Aguie (var. Aguié, Agyé) is a town and capital of the Aguie Department in southern Niger, 43 mi east of the nation's second largest city, Maradi.

==Administrative structure==
Aguié Commune is the seat of the Department of the same name, one of five-second level administrative subdivisions of the Maradi Region. Among the Commune subdivisions within the Department are the "Rural Communes" of Saé Saboua, Arnagou and Giratawa. Nearby villages include Dan Kiri, Dan Gao, Gamji Karama, Dan Rago, Doromawa, Guidan Tonio, and Guidan Kodao.

==Population==
A primarily Hausa populated region, it is bordered to the south by Katsina State, Nigeria.

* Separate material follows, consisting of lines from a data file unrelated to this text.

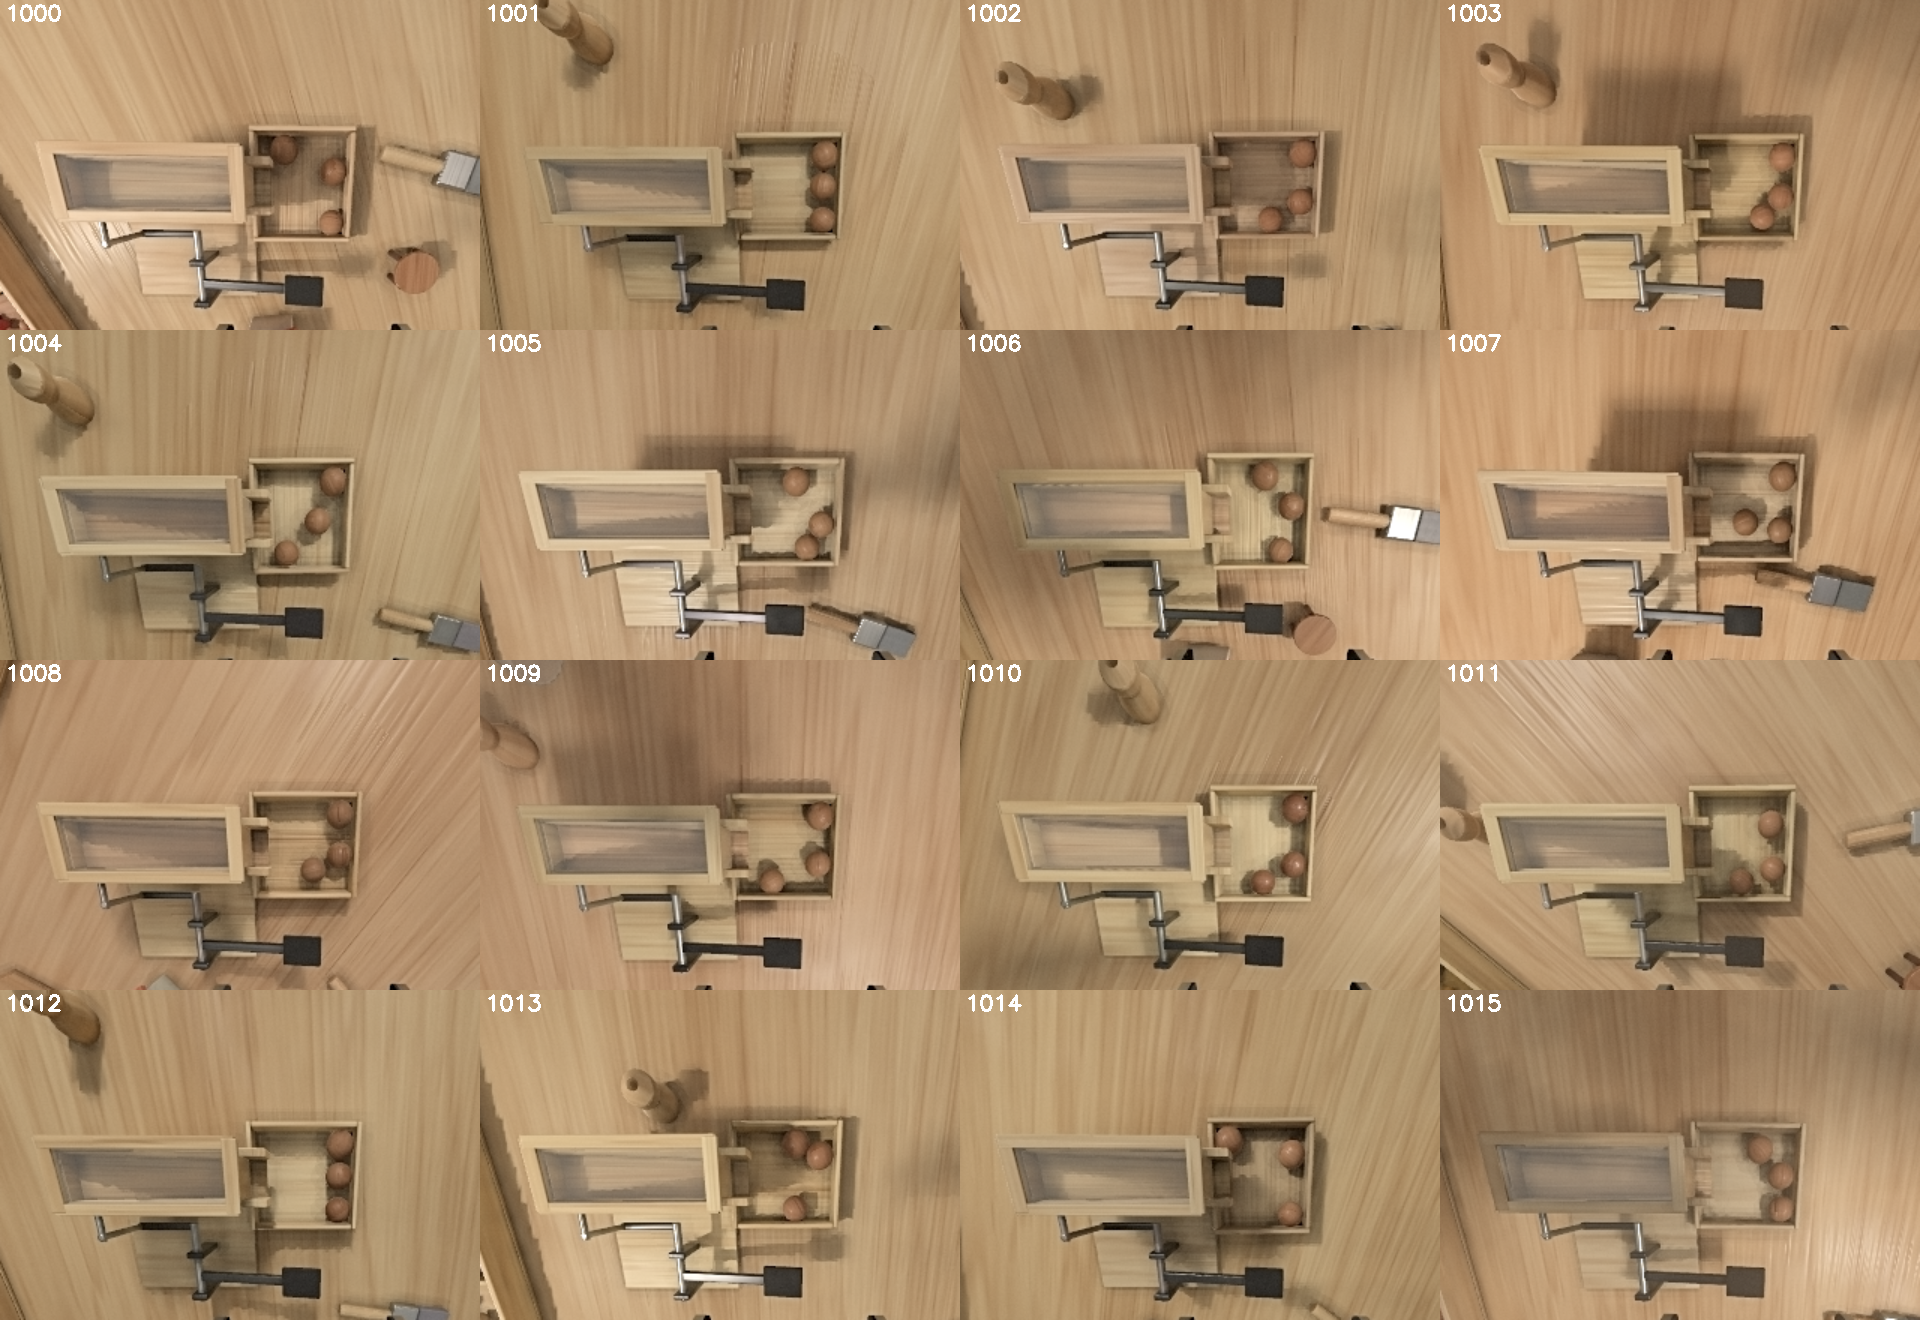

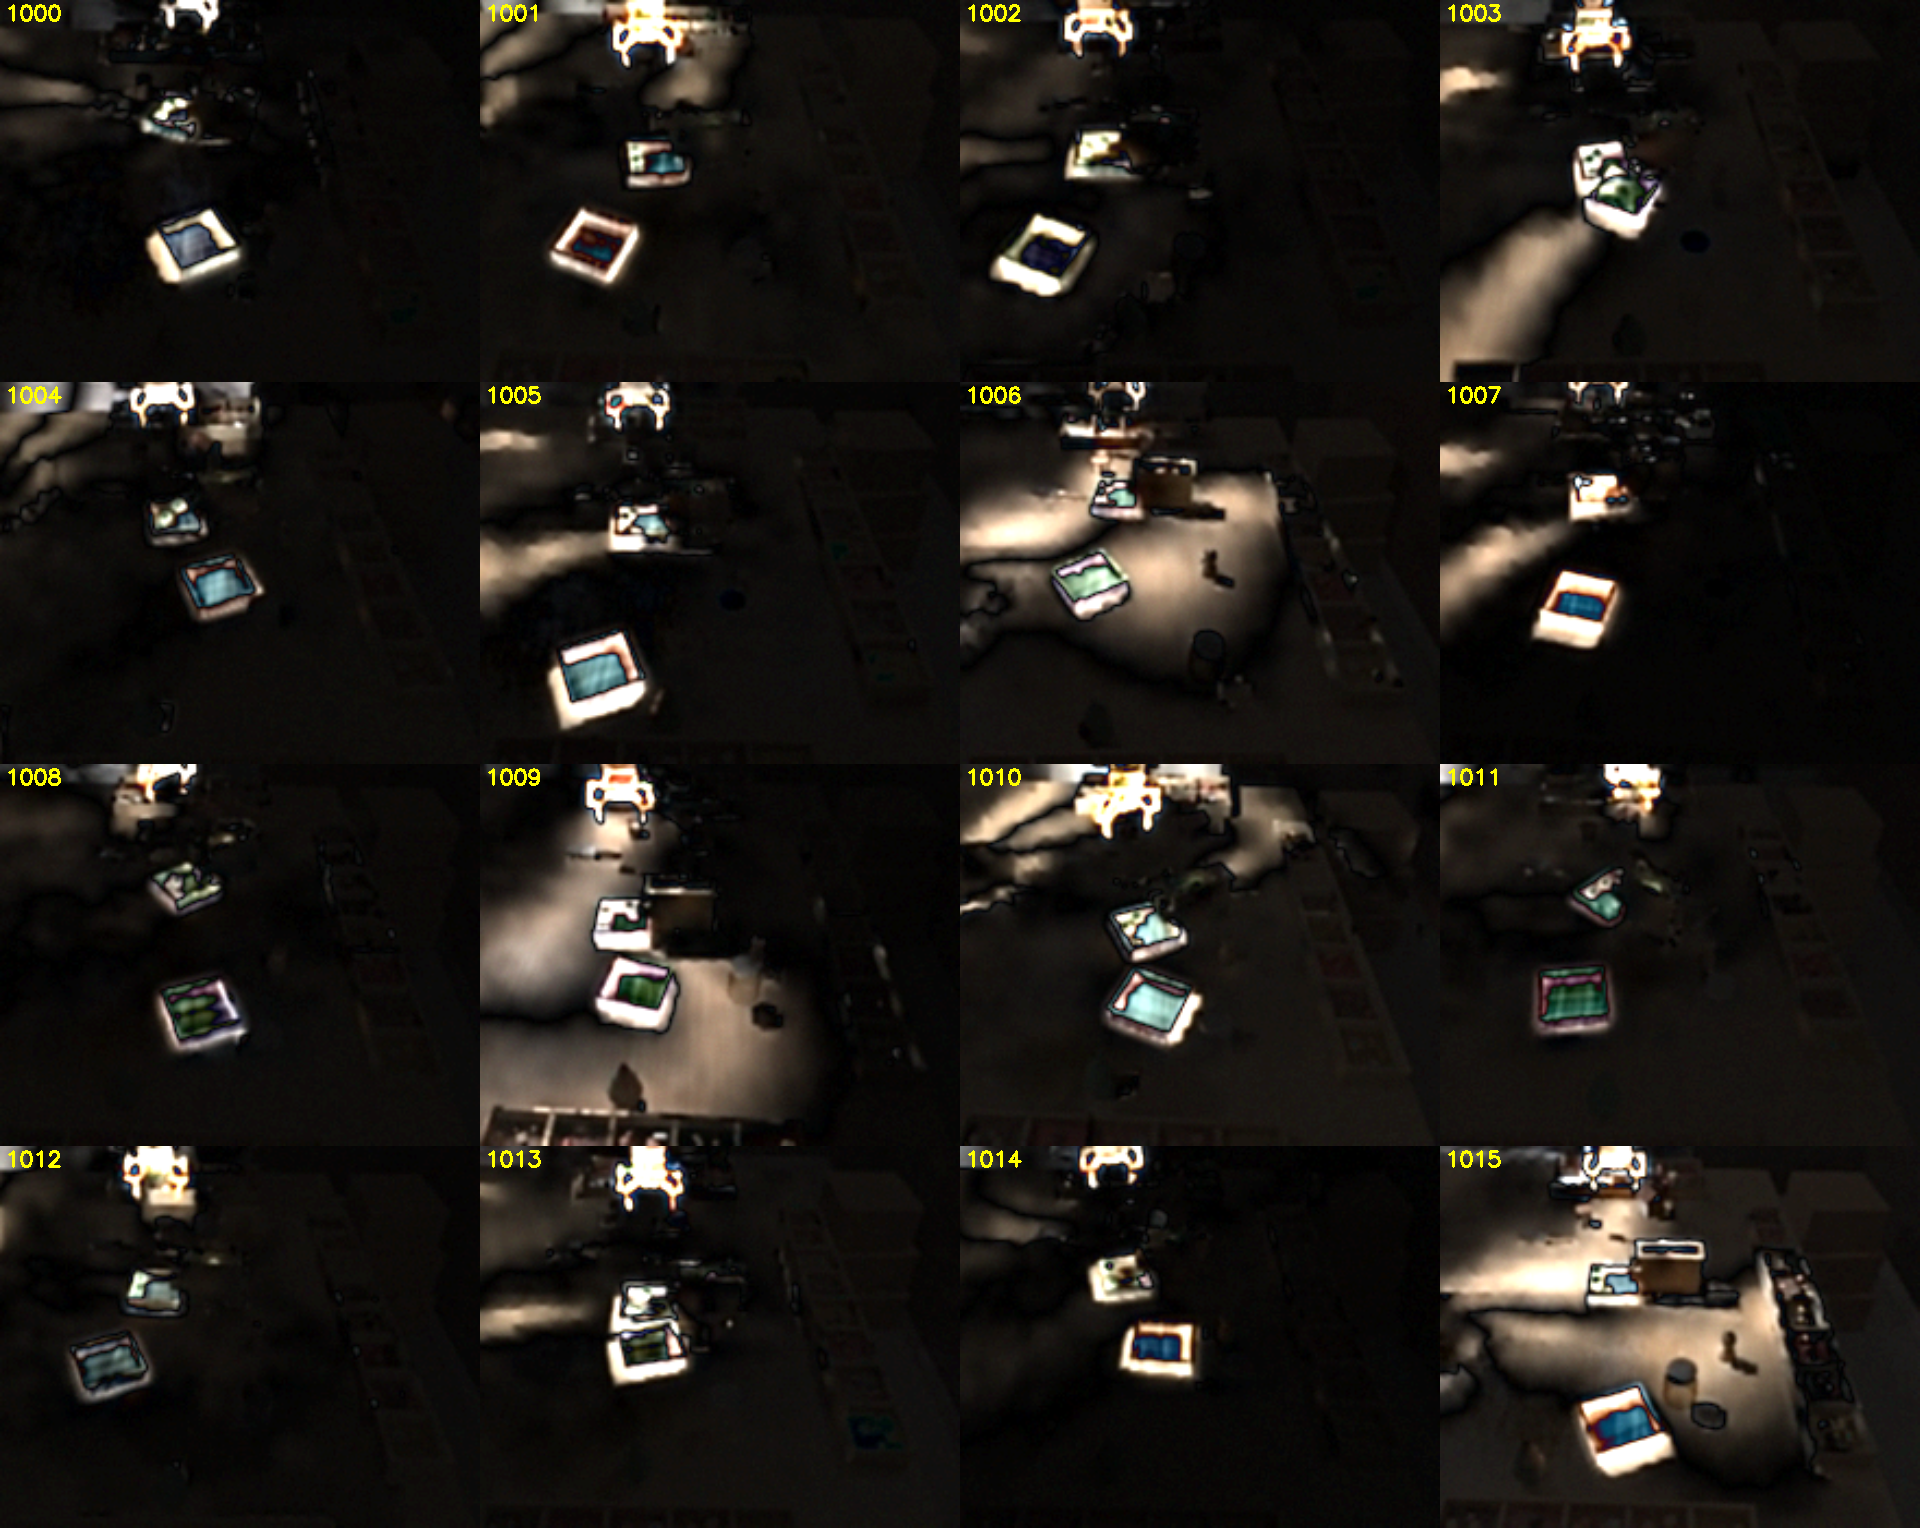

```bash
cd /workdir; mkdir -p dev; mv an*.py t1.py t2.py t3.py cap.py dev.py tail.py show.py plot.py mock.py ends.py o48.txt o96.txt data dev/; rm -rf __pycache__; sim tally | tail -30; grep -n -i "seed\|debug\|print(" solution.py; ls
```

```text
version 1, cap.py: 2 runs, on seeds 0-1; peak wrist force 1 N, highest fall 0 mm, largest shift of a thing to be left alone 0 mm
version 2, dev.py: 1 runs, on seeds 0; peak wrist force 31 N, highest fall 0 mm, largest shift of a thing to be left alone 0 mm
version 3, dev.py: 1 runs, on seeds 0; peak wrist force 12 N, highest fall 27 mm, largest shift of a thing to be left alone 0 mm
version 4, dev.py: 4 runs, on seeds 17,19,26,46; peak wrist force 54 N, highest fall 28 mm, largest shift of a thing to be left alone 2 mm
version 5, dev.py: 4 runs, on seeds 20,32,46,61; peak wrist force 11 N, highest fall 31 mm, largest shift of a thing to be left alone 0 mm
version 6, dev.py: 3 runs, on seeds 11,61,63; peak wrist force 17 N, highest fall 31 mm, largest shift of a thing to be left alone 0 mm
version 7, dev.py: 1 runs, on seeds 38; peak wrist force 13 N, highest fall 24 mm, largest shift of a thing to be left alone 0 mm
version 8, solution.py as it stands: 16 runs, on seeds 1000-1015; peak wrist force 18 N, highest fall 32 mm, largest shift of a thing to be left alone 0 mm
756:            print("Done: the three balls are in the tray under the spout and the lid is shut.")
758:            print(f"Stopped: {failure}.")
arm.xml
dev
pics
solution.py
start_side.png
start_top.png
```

The 2012 population of Aguié Commune was 152,788. The Maradi Region is one of the most densely populated areas of Niger, home to 20 per cent of the country's population, mostly small farmers in rural settlements.

==Transport==
Aguié lies on the main east-west highway between Maradi and Zinder. It is also 30 mi north of the city of Katsina, Nigeria, in an area of much cross-border trade and population movement.

==2005–06 Niger food crisis==
Aguié Department was particularly hard hit in the 2005-06 Niger food crisis, and the town became a centre for aid efforts. International rural health and development projects have continued to be based there.